More out of less. The mind easily wanders to some time spent in Gujarat – a three wheeler /rickshaw, rickety and almost tottering, yet carrying 8 passengers when the safe capacity is 4. And that’s not a melah act or performance I’m talking about but just the daily evening ritual of transporting employees from remote textile units back to the train station and on to civilization.

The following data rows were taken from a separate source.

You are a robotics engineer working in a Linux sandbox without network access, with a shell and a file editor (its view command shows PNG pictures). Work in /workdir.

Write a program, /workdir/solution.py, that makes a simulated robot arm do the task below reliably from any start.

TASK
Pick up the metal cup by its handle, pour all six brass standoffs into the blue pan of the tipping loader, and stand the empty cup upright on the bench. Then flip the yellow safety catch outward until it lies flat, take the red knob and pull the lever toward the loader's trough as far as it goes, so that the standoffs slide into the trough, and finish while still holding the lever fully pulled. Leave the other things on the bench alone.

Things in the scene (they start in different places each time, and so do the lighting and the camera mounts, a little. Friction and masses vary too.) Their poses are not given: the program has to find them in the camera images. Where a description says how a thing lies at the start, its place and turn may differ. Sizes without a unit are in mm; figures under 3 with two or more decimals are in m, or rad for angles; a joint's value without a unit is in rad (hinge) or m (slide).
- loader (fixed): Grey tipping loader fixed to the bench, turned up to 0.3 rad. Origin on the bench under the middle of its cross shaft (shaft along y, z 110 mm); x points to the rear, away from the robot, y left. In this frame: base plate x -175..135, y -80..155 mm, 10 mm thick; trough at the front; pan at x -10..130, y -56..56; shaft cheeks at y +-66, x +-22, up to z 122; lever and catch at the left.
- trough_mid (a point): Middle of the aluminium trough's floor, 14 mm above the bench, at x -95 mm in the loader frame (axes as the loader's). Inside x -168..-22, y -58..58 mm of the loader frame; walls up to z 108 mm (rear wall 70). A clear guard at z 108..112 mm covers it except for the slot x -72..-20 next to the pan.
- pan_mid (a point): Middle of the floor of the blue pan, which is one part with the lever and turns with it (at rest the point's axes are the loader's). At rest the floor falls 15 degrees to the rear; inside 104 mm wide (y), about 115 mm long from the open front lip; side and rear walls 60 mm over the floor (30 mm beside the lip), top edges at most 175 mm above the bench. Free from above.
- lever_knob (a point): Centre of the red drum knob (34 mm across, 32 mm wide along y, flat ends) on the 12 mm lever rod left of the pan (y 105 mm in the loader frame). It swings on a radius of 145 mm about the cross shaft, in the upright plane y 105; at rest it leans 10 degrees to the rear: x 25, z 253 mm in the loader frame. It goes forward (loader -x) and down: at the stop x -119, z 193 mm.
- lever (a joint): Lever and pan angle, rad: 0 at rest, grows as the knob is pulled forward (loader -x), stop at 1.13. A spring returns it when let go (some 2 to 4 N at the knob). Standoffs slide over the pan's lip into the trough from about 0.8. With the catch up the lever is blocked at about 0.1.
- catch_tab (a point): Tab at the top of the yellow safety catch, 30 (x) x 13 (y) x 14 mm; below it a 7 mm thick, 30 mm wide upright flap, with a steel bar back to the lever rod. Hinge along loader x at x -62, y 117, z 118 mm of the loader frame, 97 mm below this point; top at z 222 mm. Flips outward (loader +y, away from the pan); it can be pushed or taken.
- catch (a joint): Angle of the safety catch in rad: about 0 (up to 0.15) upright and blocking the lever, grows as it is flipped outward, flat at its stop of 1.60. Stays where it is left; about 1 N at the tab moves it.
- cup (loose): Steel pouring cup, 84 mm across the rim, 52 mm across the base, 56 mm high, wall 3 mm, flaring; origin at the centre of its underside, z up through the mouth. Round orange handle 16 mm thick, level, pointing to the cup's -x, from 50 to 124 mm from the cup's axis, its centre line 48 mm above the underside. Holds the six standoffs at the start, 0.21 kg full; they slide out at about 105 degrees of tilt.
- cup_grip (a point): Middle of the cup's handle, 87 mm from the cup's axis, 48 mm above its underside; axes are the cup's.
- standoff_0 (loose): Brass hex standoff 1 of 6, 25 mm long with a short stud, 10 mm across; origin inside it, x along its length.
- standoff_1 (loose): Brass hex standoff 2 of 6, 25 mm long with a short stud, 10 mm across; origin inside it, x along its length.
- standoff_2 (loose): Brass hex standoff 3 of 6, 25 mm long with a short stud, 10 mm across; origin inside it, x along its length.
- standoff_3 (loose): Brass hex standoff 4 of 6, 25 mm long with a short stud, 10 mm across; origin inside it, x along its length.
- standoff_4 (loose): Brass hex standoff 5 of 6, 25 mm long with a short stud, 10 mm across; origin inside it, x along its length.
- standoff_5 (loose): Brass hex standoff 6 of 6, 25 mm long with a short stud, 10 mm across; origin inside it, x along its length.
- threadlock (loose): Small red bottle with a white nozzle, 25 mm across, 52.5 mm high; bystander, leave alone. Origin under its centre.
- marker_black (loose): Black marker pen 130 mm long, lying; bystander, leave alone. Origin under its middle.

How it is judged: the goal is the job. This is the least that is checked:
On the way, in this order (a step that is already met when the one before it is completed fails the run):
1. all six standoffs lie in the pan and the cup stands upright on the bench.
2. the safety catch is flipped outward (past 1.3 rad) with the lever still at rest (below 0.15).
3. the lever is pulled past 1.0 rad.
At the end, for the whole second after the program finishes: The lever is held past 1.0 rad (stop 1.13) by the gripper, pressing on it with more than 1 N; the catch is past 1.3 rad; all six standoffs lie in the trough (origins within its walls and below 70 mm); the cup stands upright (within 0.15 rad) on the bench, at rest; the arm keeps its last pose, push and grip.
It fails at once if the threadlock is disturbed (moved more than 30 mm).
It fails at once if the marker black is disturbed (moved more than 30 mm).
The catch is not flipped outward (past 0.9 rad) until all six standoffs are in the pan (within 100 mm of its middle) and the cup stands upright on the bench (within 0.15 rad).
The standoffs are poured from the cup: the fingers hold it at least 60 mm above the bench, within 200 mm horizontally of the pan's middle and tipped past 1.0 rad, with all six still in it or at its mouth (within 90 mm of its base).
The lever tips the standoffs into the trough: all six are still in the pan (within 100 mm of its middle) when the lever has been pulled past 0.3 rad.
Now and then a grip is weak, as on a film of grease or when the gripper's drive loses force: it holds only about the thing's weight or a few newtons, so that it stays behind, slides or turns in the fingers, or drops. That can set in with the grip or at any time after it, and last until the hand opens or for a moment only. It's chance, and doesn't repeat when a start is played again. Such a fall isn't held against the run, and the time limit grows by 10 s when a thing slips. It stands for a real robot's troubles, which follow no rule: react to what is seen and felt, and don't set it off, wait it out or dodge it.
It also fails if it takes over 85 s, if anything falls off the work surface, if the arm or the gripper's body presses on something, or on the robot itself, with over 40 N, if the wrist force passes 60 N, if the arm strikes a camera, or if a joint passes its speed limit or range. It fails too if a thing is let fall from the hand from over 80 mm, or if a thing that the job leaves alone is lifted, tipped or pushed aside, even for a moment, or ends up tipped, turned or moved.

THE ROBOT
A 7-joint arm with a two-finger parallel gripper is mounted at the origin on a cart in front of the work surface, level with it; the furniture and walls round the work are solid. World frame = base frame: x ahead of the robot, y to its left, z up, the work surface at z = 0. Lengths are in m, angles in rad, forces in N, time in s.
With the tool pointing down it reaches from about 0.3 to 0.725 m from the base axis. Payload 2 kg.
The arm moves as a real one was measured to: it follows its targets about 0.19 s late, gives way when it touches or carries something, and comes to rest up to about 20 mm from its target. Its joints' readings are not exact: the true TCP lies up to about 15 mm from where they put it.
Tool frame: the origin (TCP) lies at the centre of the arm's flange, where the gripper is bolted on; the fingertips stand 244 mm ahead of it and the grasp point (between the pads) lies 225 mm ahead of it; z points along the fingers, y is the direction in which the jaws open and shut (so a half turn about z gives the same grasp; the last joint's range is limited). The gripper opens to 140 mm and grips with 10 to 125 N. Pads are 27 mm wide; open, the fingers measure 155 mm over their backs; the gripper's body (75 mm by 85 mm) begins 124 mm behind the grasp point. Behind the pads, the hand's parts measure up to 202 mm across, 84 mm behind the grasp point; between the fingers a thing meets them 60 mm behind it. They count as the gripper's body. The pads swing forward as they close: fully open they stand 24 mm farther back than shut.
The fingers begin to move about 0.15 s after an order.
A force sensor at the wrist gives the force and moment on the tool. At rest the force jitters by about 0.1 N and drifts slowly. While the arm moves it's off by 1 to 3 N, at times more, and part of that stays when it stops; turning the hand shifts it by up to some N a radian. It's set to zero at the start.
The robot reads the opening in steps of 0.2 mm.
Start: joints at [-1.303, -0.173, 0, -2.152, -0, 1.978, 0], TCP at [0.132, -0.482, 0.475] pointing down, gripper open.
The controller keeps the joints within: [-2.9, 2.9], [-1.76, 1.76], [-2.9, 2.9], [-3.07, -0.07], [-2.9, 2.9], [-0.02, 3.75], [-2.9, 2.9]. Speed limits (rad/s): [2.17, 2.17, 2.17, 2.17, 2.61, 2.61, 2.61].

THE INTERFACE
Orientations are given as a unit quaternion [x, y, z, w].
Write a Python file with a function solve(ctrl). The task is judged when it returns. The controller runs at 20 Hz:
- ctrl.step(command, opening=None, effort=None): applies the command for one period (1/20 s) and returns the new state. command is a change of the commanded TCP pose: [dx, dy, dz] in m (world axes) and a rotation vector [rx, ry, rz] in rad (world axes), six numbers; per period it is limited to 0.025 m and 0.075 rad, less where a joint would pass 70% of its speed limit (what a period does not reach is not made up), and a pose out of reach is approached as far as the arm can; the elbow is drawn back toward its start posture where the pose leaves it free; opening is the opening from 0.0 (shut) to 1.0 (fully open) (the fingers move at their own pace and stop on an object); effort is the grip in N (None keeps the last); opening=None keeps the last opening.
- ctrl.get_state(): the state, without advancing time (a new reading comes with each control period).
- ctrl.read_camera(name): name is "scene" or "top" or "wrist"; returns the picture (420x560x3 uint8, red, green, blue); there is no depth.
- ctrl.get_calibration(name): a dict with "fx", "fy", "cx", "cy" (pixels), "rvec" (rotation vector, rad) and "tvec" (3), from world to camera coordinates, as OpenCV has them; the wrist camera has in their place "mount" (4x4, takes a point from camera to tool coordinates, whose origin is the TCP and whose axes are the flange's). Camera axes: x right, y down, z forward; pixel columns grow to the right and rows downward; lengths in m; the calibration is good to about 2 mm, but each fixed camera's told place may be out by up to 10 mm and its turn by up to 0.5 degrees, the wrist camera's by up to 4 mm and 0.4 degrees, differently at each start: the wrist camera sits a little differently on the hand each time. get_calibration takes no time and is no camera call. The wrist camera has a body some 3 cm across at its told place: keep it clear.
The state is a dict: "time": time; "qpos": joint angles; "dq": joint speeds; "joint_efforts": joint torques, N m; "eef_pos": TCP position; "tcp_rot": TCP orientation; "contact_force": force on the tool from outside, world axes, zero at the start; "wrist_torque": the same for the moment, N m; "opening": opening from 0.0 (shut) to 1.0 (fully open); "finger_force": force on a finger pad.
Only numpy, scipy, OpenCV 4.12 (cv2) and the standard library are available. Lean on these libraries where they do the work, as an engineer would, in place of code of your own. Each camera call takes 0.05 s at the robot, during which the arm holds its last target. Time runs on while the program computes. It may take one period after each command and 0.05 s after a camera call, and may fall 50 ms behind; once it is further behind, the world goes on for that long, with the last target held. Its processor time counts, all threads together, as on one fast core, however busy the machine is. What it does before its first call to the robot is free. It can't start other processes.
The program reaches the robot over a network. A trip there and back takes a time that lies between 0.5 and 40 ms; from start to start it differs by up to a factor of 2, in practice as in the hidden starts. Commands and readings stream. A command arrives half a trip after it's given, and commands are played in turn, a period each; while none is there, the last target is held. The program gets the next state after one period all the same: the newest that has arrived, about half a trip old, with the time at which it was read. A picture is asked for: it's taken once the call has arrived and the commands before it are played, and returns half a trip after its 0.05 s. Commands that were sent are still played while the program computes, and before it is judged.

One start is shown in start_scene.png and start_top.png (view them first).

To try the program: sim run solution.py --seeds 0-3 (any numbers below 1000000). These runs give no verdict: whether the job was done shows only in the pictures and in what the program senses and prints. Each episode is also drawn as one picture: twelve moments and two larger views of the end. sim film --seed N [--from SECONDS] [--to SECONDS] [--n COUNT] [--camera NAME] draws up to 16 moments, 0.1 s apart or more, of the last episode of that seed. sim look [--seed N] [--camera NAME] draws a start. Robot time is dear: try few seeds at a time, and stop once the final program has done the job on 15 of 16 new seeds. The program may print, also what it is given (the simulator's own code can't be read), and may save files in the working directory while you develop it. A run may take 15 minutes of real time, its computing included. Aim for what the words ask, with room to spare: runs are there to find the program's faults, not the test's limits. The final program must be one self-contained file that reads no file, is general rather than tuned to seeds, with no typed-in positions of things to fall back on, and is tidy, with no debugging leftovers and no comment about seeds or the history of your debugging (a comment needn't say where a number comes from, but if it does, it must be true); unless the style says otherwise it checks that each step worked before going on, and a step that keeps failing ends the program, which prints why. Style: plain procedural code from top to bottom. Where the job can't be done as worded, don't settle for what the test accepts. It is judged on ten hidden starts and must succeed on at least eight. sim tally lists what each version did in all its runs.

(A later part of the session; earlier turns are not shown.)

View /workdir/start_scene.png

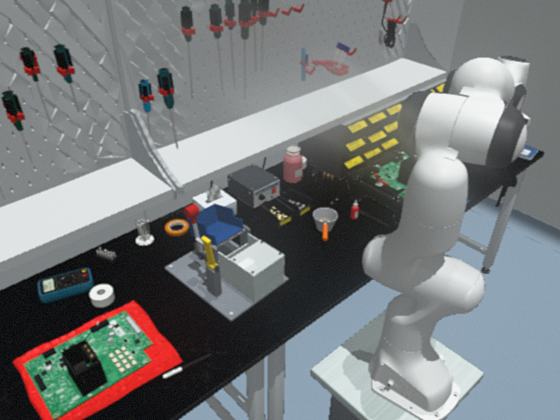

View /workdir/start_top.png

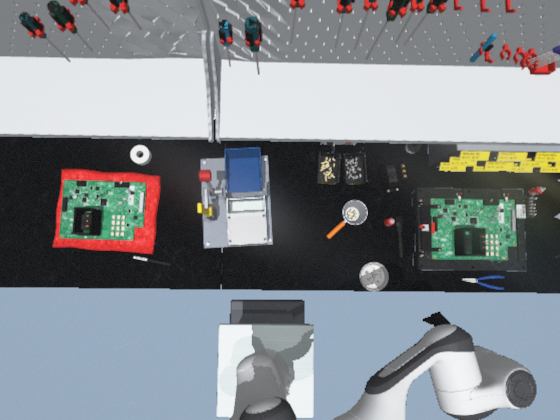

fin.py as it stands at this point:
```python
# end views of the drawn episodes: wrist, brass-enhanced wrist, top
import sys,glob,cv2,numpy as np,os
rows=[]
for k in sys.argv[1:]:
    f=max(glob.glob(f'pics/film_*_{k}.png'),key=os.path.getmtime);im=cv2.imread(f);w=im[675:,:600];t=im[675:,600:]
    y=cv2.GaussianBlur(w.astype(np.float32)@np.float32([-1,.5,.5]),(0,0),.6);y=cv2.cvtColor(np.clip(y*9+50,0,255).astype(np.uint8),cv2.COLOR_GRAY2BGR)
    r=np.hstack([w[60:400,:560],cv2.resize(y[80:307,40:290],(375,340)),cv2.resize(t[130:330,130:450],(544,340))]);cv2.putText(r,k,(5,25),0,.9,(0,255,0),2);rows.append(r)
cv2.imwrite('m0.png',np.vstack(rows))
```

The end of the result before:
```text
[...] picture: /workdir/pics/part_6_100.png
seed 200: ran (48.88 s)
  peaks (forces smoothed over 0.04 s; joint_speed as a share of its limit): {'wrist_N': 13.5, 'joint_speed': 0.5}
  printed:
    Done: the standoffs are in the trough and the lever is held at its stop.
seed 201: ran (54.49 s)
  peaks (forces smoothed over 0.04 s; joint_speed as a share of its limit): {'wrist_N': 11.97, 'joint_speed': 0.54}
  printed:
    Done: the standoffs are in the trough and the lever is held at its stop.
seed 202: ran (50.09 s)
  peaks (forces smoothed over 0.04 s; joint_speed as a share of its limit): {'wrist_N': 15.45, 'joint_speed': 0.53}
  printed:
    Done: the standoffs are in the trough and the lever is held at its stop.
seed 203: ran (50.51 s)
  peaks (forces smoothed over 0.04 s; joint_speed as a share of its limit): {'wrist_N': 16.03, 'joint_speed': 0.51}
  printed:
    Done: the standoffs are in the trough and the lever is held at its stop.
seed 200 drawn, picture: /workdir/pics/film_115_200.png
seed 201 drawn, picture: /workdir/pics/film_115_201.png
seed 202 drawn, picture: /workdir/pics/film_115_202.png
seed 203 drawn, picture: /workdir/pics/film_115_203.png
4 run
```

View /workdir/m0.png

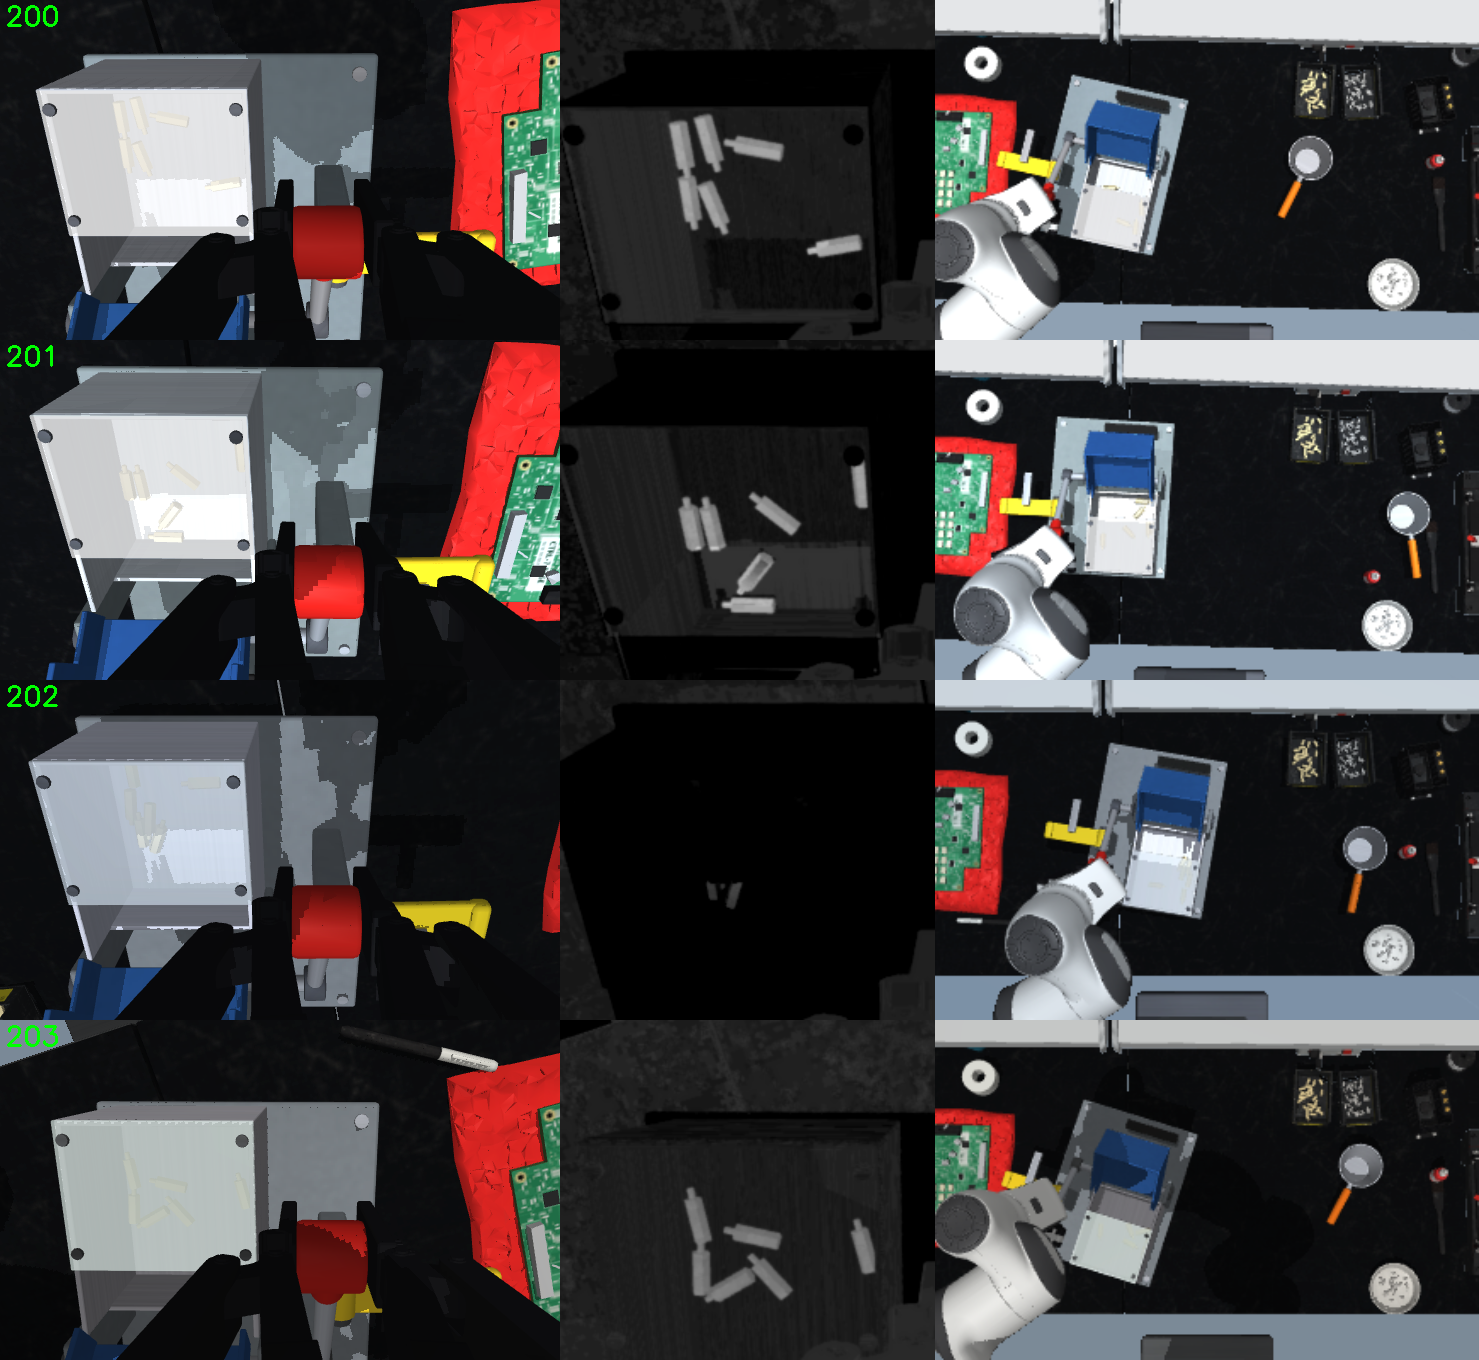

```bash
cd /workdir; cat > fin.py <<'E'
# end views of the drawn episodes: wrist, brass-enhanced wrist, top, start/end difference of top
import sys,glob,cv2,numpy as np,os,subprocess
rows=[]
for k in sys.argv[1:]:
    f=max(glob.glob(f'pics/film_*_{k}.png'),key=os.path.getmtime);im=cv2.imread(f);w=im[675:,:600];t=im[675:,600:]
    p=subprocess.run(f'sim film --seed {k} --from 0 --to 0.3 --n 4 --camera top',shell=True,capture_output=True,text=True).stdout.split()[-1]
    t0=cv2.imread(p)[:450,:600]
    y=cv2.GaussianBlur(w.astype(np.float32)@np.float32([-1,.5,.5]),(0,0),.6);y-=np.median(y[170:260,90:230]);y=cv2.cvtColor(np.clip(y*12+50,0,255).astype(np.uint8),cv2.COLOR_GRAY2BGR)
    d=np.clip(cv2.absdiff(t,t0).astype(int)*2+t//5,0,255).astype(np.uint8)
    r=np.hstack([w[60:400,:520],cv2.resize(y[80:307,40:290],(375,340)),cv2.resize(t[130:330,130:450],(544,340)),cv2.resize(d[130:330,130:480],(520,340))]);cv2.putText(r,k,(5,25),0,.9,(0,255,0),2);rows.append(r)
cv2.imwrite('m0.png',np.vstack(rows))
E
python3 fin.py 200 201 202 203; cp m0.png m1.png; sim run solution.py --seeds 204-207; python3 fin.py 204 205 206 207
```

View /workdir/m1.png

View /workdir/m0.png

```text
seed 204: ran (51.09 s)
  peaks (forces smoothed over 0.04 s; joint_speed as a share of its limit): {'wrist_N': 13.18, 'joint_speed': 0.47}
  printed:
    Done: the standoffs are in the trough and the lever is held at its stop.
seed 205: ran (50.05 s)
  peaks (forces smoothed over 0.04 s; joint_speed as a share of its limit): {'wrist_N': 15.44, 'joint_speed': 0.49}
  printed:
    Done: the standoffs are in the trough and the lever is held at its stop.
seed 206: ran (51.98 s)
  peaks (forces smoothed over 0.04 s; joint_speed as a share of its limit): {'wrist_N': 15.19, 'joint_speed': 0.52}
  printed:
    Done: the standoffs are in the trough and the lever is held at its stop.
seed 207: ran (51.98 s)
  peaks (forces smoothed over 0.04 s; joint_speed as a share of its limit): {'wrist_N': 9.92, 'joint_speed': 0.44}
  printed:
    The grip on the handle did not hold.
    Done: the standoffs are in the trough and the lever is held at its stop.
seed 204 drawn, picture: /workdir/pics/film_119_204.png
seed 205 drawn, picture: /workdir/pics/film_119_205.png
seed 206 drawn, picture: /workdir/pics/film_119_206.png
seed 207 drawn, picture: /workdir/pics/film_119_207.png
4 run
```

Doing more with moru. 'Moru' in Tamil means buttermilk and no one embodied the doing more philosophy in the kitchen than my diminutive, darling granny. Making dahi or yoghurt at home would certainly ring a bell for many of us. What may not be as common is that after the first setting of the yoghurt, it was possible to magically transform that, in smaller batches, into different tastes and textures. And that’s exactly the kind of kitchen voodoo that paathi [granny] specialized in. I liked my thayru [yoghurt] a bit bitter and others at home could care less, slightly sweet was perfectly fine with them. In the hands of the moru magician, the different taste needs were no problem at all. She was slightly OCPD too, a neat freak and in her kitchen, food [especially dahi] could never go waste. It would be progressively whittled down into smaller and smaller containers in the fridge. If the ‘cling wrap’ had been invented then, I’m sure she would have used that to organize yoghurt in different spoons. In the hands of my granny, the master cook, that would indeed be the 'perfect bite'. As I picture her now, scurrying around in the kitchen at my uncle's home in Chennai, the sadness of outliving her beloved daughter weighing heavily on those little shoulders, I wish I could hug her every morning for all that she did for mom and our family.
But we easily made exceptions to doing more with less, didn’t we? If you're a South Indian, you know your mom or aunt could easily get through 4 or 5 cups of filter coffee every morning. Each cup was from freshly made decoction concentrate. To call that excess, now that would be sacrilege. And then the sweets and savories during Diwali, talk about going overboard. Tins, no, drums of laddus and ‘mixtures’, enough not just for the family for Diwali but enough to supply even near-and-dear ones for a month.
In conclusion, my point sadly is, I don’t have a point. And it’s into the weekend and I'm slacking, and so I’m not going to be forced into taking a position. But between the developing and developed world, between needing and wanting, between teasing out toothpaste and Costco-like excess, at least lucky for a life both simple and rich.